Sem Rótulos!

Em 11 set 2018

Rótulo: significa, segundo o oráculo Google, toda e qualquer informação referente a um produto que esteja transcrita na sua embalagem. Hum… Você é um produto? Ainda bem que não! Ufa! Pensei que eu estivesse tão louca a ponto de conversar com objetos inanimados! De posse desta informação, eu te peço: sem rótulos, por favor!

Coisa cafona essa história de ter que se encaixar num rótulo, né? Pensei que, em pleno século 21, a gente não precisasse mais falar sobre isso. Afinal, a gente é tão múltiplo hoje em dia! A gente não precisa mais caber em uma só carreira, não precisa mais fazer uma coisa só, nem gênero precisa mais ter se não quiser!

Acho o máximo esta multiplicidade! Daí os mais chegados dirão: “claro, né, Andrea, você é geminiana, o signo mais múltiplo do zodíaco!”

Não é de signo que eu estou falando, senão entraria em mais um rótulo: é sobre a capacidade de fazer várias coisas e de ser várias ao mesmo tempo que eu falo aqui. É da dignidade de se aceitar como um ser múltiplo!

Até os personagens da dramaturgia são assim hoje em dia! Uma hora o vilão é tão mau que você tem vontade de dar na cara dele, mas daqui a pouco ele pode mostrar a história difícil da vida dele e virar o mocinho: daí você tem vontade de convidá-lo pra tomar um chá com torradas na sua casa! Vê se pode! Tá duvidando? Então veja aquele filme (maravilhoso!) chamado “Três anúncios para um crime” que você vai entender o que eu estou dizendo.

É por isso que eu tenho uma certa preguiça, em pleno século 21 (repito!) em querer me entender ou entender o mundo como uma coisa só!

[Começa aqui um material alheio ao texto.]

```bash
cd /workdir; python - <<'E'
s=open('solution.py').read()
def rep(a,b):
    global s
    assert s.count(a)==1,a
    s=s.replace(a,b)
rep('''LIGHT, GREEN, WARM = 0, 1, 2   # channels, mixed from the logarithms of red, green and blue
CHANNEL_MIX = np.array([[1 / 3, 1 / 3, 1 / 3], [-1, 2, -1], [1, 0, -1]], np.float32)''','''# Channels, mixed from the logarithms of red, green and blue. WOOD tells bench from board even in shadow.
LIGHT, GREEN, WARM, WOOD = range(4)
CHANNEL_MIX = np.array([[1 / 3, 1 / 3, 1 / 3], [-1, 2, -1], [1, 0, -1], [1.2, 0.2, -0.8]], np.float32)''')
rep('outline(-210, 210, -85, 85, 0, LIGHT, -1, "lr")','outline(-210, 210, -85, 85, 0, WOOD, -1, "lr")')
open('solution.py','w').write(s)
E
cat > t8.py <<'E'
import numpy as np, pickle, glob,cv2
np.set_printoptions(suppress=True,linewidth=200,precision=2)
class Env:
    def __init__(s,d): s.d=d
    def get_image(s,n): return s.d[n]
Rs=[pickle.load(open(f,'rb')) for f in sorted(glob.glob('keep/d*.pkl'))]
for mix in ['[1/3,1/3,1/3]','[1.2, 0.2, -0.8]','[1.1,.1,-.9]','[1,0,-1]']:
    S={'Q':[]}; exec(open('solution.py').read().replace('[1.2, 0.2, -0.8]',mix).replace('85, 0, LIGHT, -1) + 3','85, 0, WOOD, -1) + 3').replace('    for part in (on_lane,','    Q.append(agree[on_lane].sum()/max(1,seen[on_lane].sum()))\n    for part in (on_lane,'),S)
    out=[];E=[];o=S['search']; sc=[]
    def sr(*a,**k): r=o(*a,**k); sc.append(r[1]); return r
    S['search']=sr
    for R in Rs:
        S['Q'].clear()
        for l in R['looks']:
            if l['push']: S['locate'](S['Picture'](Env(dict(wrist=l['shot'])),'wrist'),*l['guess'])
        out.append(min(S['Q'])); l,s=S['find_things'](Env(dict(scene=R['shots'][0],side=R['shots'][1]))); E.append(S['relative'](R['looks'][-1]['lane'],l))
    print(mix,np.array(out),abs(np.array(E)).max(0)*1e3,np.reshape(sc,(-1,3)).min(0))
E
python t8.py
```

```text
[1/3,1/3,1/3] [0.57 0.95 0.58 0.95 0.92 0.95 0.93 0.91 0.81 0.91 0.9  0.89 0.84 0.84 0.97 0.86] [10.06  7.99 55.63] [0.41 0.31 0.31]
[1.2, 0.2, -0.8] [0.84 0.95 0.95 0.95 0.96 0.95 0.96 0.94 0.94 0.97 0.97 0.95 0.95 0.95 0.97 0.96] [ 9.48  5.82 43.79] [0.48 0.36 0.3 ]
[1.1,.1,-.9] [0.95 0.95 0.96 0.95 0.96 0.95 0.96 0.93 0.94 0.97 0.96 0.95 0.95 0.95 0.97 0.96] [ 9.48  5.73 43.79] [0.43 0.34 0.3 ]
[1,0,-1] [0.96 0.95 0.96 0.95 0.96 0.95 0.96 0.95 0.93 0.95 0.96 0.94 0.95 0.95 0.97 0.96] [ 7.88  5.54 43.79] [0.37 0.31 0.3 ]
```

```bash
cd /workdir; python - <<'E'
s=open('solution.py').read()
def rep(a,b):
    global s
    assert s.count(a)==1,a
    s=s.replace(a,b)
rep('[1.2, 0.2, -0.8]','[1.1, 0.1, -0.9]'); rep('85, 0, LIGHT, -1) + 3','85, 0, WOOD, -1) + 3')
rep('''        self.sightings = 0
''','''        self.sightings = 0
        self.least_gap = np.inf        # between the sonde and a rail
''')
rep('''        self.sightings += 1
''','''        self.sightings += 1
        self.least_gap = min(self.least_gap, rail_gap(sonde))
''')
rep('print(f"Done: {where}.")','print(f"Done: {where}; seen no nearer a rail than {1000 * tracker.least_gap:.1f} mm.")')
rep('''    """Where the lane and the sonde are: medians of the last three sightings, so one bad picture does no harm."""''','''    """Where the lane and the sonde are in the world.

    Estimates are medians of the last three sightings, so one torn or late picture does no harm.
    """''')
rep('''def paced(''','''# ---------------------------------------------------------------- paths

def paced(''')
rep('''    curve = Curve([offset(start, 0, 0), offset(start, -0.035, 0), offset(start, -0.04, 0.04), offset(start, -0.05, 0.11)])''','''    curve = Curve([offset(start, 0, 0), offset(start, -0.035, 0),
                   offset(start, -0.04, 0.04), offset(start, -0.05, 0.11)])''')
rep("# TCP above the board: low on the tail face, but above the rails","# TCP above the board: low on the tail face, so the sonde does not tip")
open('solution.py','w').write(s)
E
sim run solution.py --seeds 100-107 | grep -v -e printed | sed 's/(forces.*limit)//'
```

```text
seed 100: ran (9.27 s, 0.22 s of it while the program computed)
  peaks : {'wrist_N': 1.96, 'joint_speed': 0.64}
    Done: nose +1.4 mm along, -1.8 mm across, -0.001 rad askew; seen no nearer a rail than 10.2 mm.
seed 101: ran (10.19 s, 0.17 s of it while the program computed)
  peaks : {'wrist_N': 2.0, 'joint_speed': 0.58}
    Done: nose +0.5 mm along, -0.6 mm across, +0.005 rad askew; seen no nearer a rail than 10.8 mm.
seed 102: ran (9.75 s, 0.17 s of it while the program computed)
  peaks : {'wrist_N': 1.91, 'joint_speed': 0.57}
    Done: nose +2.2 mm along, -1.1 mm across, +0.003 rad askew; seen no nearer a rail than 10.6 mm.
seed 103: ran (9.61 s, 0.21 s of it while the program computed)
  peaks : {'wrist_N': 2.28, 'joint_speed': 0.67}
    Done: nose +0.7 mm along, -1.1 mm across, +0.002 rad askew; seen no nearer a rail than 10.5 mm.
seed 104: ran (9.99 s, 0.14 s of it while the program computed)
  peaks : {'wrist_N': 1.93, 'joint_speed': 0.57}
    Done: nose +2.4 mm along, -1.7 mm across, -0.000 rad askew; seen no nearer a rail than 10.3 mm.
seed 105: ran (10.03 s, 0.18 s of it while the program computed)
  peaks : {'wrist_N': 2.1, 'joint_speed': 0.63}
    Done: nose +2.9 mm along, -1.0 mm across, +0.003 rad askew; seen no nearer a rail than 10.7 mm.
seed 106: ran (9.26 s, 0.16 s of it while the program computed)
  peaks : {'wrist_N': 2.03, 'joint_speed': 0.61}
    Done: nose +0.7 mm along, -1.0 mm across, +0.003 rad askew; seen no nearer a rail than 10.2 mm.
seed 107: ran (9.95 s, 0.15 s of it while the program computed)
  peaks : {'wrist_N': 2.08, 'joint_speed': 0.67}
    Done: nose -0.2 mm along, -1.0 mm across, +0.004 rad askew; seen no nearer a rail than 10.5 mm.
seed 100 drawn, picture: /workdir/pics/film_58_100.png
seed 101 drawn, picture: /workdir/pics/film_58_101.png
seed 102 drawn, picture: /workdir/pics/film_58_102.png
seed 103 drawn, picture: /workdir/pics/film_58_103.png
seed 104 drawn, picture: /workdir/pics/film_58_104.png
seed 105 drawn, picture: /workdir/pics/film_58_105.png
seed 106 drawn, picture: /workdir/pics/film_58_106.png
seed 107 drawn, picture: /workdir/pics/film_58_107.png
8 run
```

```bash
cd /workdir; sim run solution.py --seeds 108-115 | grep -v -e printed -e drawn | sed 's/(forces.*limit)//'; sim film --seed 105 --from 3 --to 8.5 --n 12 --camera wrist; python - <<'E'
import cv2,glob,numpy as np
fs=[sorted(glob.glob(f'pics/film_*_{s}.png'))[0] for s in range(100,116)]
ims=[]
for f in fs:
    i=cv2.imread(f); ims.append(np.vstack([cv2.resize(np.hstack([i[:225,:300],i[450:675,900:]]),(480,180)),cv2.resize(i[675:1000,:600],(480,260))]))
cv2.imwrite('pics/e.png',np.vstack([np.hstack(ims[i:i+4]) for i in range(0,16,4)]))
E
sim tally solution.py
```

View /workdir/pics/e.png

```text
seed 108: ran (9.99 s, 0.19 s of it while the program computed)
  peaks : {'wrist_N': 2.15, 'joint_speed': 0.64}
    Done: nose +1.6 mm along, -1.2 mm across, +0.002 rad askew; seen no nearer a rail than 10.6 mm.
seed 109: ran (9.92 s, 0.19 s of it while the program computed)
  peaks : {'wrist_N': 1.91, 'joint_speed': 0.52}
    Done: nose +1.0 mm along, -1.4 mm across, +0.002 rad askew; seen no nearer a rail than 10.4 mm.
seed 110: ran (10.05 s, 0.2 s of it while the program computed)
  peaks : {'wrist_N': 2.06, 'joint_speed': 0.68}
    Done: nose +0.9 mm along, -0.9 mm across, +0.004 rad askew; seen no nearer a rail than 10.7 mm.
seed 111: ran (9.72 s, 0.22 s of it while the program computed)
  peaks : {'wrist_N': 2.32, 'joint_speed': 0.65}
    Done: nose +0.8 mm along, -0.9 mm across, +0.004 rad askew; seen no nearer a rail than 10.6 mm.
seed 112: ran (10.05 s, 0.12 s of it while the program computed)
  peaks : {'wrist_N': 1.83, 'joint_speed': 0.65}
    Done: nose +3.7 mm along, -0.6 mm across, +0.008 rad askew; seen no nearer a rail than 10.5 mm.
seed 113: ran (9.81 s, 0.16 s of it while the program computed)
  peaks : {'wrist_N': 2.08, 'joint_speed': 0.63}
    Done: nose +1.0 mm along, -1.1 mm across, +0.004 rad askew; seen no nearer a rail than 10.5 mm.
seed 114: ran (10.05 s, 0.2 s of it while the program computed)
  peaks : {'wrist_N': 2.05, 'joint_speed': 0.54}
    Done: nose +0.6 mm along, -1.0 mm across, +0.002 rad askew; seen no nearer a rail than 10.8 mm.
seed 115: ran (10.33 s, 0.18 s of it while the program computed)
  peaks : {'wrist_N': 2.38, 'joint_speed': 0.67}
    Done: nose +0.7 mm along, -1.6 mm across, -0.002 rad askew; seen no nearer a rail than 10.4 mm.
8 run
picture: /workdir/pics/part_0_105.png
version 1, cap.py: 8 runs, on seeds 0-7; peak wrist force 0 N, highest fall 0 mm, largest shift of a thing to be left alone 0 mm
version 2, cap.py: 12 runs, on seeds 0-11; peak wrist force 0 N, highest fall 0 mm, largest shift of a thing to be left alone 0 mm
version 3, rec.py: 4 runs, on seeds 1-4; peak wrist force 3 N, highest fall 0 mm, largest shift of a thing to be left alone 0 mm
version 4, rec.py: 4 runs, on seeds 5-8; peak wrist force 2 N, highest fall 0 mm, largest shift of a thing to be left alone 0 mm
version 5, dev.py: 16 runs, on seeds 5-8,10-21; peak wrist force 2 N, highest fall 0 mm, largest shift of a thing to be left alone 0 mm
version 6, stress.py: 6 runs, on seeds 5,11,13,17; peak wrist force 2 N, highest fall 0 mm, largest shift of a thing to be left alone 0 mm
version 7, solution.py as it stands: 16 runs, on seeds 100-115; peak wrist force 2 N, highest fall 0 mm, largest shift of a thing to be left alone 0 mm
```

Nas minhas profissões, por exemplo, foi um pouco demorado pra que compreendessem que eu sou atriz e advogada, sim. Profissões aparentemente antagônicas, haja vista que uma preza pela seriedade e outra pelo humor, mas que, no meu caso, têm o entretenimento como ponto de convergência, pois esta é a área que eu atuo no Direito.

Demorou pra entenderem que eu podia ser as duas coisas e que nada disso me atrapalhava, muito pelo contrário: dada a área que escolhi, as profissões andavam bem unidas. O problema não estava em mim. Sabe onde estava o problema? Na cabeça das pessoas, pois elas é que gostavam de colocar rótulos nas coisas: ou é atriz, ou é advogada. Cafona isso, hein? Cafona.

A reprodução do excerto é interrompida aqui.